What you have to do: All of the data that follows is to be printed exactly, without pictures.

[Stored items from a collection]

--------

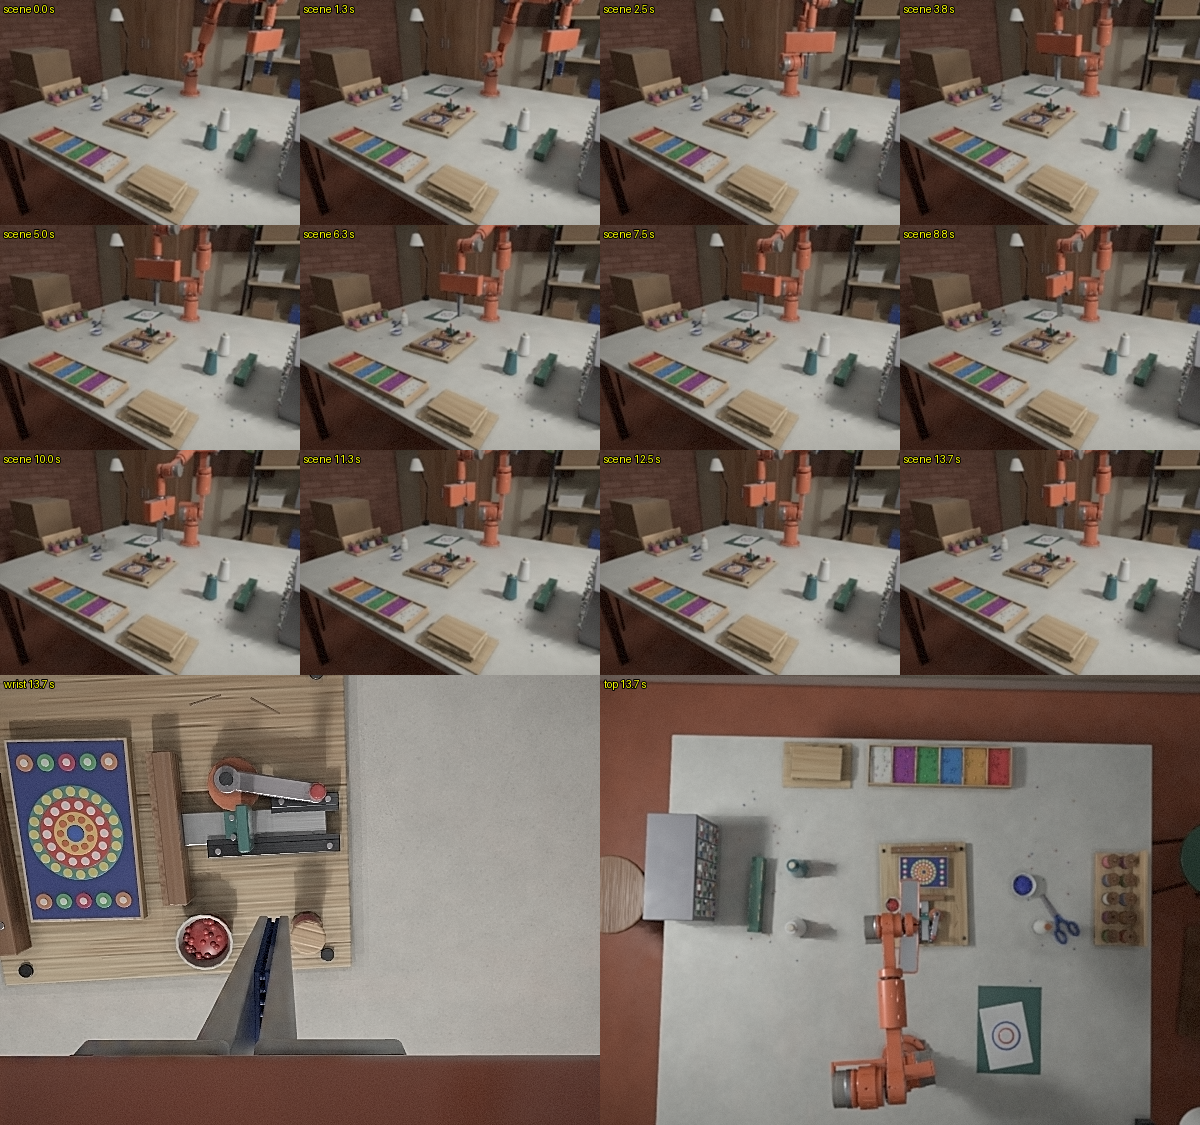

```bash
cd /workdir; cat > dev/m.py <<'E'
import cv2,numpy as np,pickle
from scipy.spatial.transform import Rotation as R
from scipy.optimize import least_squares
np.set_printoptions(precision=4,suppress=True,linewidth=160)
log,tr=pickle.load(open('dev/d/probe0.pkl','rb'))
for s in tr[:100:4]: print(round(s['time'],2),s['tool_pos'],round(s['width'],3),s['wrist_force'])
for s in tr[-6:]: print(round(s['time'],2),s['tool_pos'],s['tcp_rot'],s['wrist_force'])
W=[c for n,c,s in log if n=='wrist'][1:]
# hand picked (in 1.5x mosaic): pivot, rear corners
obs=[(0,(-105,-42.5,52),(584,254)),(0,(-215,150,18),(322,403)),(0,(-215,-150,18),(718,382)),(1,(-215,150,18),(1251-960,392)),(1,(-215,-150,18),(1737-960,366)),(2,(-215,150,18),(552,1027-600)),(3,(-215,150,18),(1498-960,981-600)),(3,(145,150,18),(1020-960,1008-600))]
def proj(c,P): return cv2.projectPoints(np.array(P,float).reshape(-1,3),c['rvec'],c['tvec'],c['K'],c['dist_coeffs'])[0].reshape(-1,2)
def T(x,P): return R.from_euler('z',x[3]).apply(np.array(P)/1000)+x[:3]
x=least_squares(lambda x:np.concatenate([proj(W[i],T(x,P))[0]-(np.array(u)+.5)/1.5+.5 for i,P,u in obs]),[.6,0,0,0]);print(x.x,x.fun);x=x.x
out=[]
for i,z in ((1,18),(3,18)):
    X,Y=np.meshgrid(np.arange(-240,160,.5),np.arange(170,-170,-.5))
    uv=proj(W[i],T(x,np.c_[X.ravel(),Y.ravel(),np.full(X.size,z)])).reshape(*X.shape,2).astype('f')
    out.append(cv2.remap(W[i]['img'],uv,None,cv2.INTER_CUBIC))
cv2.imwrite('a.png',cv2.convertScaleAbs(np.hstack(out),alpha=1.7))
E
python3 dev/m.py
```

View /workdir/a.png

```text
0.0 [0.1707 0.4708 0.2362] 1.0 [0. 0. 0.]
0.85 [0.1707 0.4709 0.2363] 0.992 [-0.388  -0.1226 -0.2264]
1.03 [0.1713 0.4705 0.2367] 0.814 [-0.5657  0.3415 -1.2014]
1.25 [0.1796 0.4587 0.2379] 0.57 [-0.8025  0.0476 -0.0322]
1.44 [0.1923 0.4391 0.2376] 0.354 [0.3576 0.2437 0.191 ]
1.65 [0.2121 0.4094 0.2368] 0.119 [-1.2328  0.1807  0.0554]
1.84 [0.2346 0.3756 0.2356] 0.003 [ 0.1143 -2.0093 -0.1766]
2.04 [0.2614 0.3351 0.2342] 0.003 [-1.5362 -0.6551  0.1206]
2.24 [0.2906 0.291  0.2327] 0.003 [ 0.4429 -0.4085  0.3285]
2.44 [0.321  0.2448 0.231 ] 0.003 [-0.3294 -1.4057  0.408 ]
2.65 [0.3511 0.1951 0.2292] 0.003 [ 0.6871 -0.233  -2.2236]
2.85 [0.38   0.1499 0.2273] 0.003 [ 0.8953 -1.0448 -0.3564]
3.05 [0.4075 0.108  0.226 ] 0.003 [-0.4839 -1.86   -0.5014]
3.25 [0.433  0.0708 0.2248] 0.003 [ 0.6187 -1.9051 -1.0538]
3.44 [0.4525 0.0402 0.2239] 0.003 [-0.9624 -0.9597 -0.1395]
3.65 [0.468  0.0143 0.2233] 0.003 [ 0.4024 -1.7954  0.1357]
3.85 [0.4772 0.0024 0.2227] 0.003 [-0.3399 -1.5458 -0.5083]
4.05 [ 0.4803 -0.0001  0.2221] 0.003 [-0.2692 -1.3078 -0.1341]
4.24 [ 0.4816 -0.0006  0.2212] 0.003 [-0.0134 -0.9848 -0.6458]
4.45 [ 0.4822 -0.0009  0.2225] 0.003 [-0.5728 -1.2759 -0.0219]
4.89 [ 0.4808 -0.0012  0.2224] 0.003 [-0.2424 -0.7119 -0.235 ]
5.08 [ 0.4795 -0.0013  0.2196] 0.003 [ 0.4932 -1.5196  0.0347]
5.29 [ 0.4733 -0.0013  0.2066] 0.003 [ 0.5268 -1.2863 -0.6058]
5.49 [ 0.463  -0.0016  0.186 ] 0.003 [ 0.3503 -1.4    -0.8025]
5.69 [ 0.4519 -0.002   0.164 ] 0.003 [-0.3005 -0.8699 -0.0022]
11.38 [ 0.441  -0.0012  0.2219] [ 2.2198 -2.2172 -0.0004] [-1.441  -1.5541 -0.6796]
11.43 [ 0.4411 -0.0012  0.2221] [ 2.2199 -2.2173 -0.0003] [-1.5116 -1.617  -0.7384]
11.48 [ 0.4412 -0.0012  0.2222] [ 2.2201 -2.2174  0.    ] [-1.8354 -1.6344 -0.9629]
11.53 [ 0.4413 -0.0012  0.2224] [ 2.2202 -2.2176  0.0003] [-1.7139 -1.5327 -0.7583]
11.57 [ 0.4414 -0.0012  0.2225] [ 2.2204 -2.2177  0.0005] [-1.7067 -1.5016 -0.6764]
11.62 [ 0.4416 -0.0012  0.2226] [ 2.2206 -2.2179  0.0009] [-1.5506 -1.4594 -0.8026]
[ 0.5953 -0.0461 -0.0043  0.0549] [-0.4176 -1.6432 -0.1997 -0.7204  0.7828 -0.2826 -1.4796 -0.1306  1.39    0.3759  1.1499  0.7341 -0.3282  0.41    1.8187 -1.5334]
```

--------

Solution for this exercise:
```bash
cd /workdir; cat > dev/m.py <<'E'
import cv2,numpy as np,pickle
from scipy.spatial.transform import Rotation as R
from scipy.optimize import least_squares
np.set_printoptions(precision=4,suppress=True,linewidth=160)
log,tr=pickle.load(open('dev/d/probe0.pkl','rb'))
for s in tr[:100:4]: print(round(s['time'],2),s['tool_pos'],round(s['width'],3),s['wrist_force'])
for s in tr[-6:]: print(round(s['time'],2),s['tool_pos'],s['tcp_rot'],s['wrist_force'])
W=[c for n,c,s in log if n=='wrist'][1:]
# hand picked (in 1.5x mosaic): pivot, rear corners
obs=[(0,(-105,-42.5,52),(584,254)),(0,(-215,150,18),(322,403)),(0,(-215,-150,18),(718,382)),(1,(-215,150,18),(1251-960,392)),(1,(-215,-150,18),(1737-960,366)),(2,(-215,150,18),(552,1027-600)),(3,(-215,150,18),(1498-960,981-600)),(3,(145,150,18),(1020-960,1008-600))]
def proj(c,P): return cv2.projectPoints(np.array(P,float).reshape(-1,3),c['rvec'],c['tvec'],c['K'],c['dist_coeffs'])[0].reshape(-1,2)
def T(x,P): return R.from_euler('z',x[3]).apply(np.array(P)/1000)+x[:3]
x=least_squares(lambda x:np.concatenate([proj(W[i],T(x,P))[0]-(np.array(u)+.5)/1.5+.5 for i,P,u in obs]),[.6,0,0,0]);print(x.x,x.fun);x=x.x
out=[]
for i,z in ((1,18),(3,18)):
    X,Y=np.meshgrid(np.arange(-240,160,.5),np.arange(170,-170,-.5))
    uv=proj(W[i],T(x,np.c_[X.ravel(),Y.ravel(),np.full(X.size,z)])).reshape(*X.shape,2).astype('f')
    out.append(cv2.remap(W[i]['img'],uv,None,cv2.INTER_CUBIC))
cv2.imwrite('a.png',cv2.convertScaleAbs(np.hstack(out),alpha=1.7))
E
python3 dev/m.py
```

View /workdir/a.png

```text
0.0 [0.1707 0.4708 0.2362] 1.0 [0. 0. 0.]
0.85 [0.1707 0.4709 0.2363] 0.992 [-0.388  -0.1226 -0.2264]
1.03 [0.1713 0.4705 0.2367] 0.814 [-0.5657  0.3415 -1.2014]
1.25 [0.1796 0.4587 0.2379] 0.57 [-0.8025  0.0476 -0.0322]
1.44 [0.1923 0.4391 0.2376] 0.354 [0.3576 0.2437 0.191 ]
1.65 [0.2121 0.4094 0.2368] 0.119 [-1.2328  0.1807  0.0554]
1.84 [0.2346 0.3756 0.2356] 0.003 [ 0.1143 -2.0093 -0.1766]
2.04 [0.2614 0.3351 0.2342] 0.003 [-1.5362 -0.6551  0.1206]
2.24 [0.2906 0.291  0.2327] 0.003 [ 0.4429 -0.4085  0.3285]
2.44 [0.321  0.2448 0.231 ] 0.003 [-0.3294 -1.4057  0.408 ]
2.65 [0.3511 0.1951 0.2292] 0.003 [ 0.6871 -0.233  -2.2236]
2.85 [0.38   0.1499 0.2273] 0.003 [ 0.8953 -1.0448 -0.3564]
3.05 [0.4075 0.108  0.226 ] 0.003 [-0.4839 -1.86   -0.5014]
3.25 [0.433  0.0708 0.2248] 0.003 [ 0.6187 -1.9051 -1.0538]
3.44 [0.4525 0.0402 0.2239] 0.003 [-0.9624 -0.9597 -0.1395]
3.65 [0.468  0.0143 0.2233] 0.003 [ 0.4024 -1.7954  0.1357]
3.85 [0.4772 0.0024 0.2227] 0.003 [-0.3399 -1.5458 -0.5083]
4.05 [ 0.4803 -0.0001  0.2221] 0.003 [-0.2692 -1.3078 -0.1341]
4.24 [ 0.4816 -0.0006  0.2212] 0.003 [-0.0134 -0.9848 -0.6458]
4.45 [ 0.4822 -0.0009  0.2225] 0.003 [-0.5728 -1.2759 -0.0219]
4.89 [ 0.4808 -0.0012  0.2224] 0.003 [-0.2424 -0.7119 -0.235 ]
5.08 [ 0.4795 -0.0013  0.2196] 0.003 [ 0.4932 -1.5196  0.0347]
5.29 [ 0.4733 -0.0013  0.2066] 0.003 [ 0.5268 -1.2863 -0.6058]
5.49 [ 0.463  -0.0016  0.186 ] 0.003 [ 0.3503 -1.4    -0.8025]
5.69 [ 0.4519 -0.002   0.164 ] 0.003 [-0.3005 -0.8699 -0.0022]
11.38 [ 0.441  -0.0012  0.2219] [ 2.2198 -2.2172 -0.0004] [-1.441  -1.5541 -0.6796]
11.43 [ 0.4411 -0.0012  0.2221] [ 2.2199 -2.2173 -0.0003] [-1.5116 -1.617  -0.7384]
11.48 [ 0.4412 -0.0012  0.2222] [ 2.2201 -2.2174  0.    ] [-1.8354 -1.6344 -0.9629]
11.53 [ 0.4413 -0.0012  0.2224] [ 2.2202 -2.2176  0.0003] [-1.7139 -1.5327 -0.7583]
11.57 [ 0.4414 -0.0012  0.2225] [ 2.2204 -2.2177  0.0005] [-1.7067 -1.5016 -0.6764]
11.62 [ 0.4416 -0.0012  0.2226] [ 2.2206 -2.2179  0.0009] [-1.5506 -1.4594 -0.8026]
[ 0.5953 -0.0461 -0.0043  0.0549] [-0.4176 -1.6432 -0.1997 -0.7204  0.7828 -0.2826 -1.4796 -0.1306  1.39    0.3759  1.1499  0.7341 -0.3282  0.41    1.8187 -1.5334]
```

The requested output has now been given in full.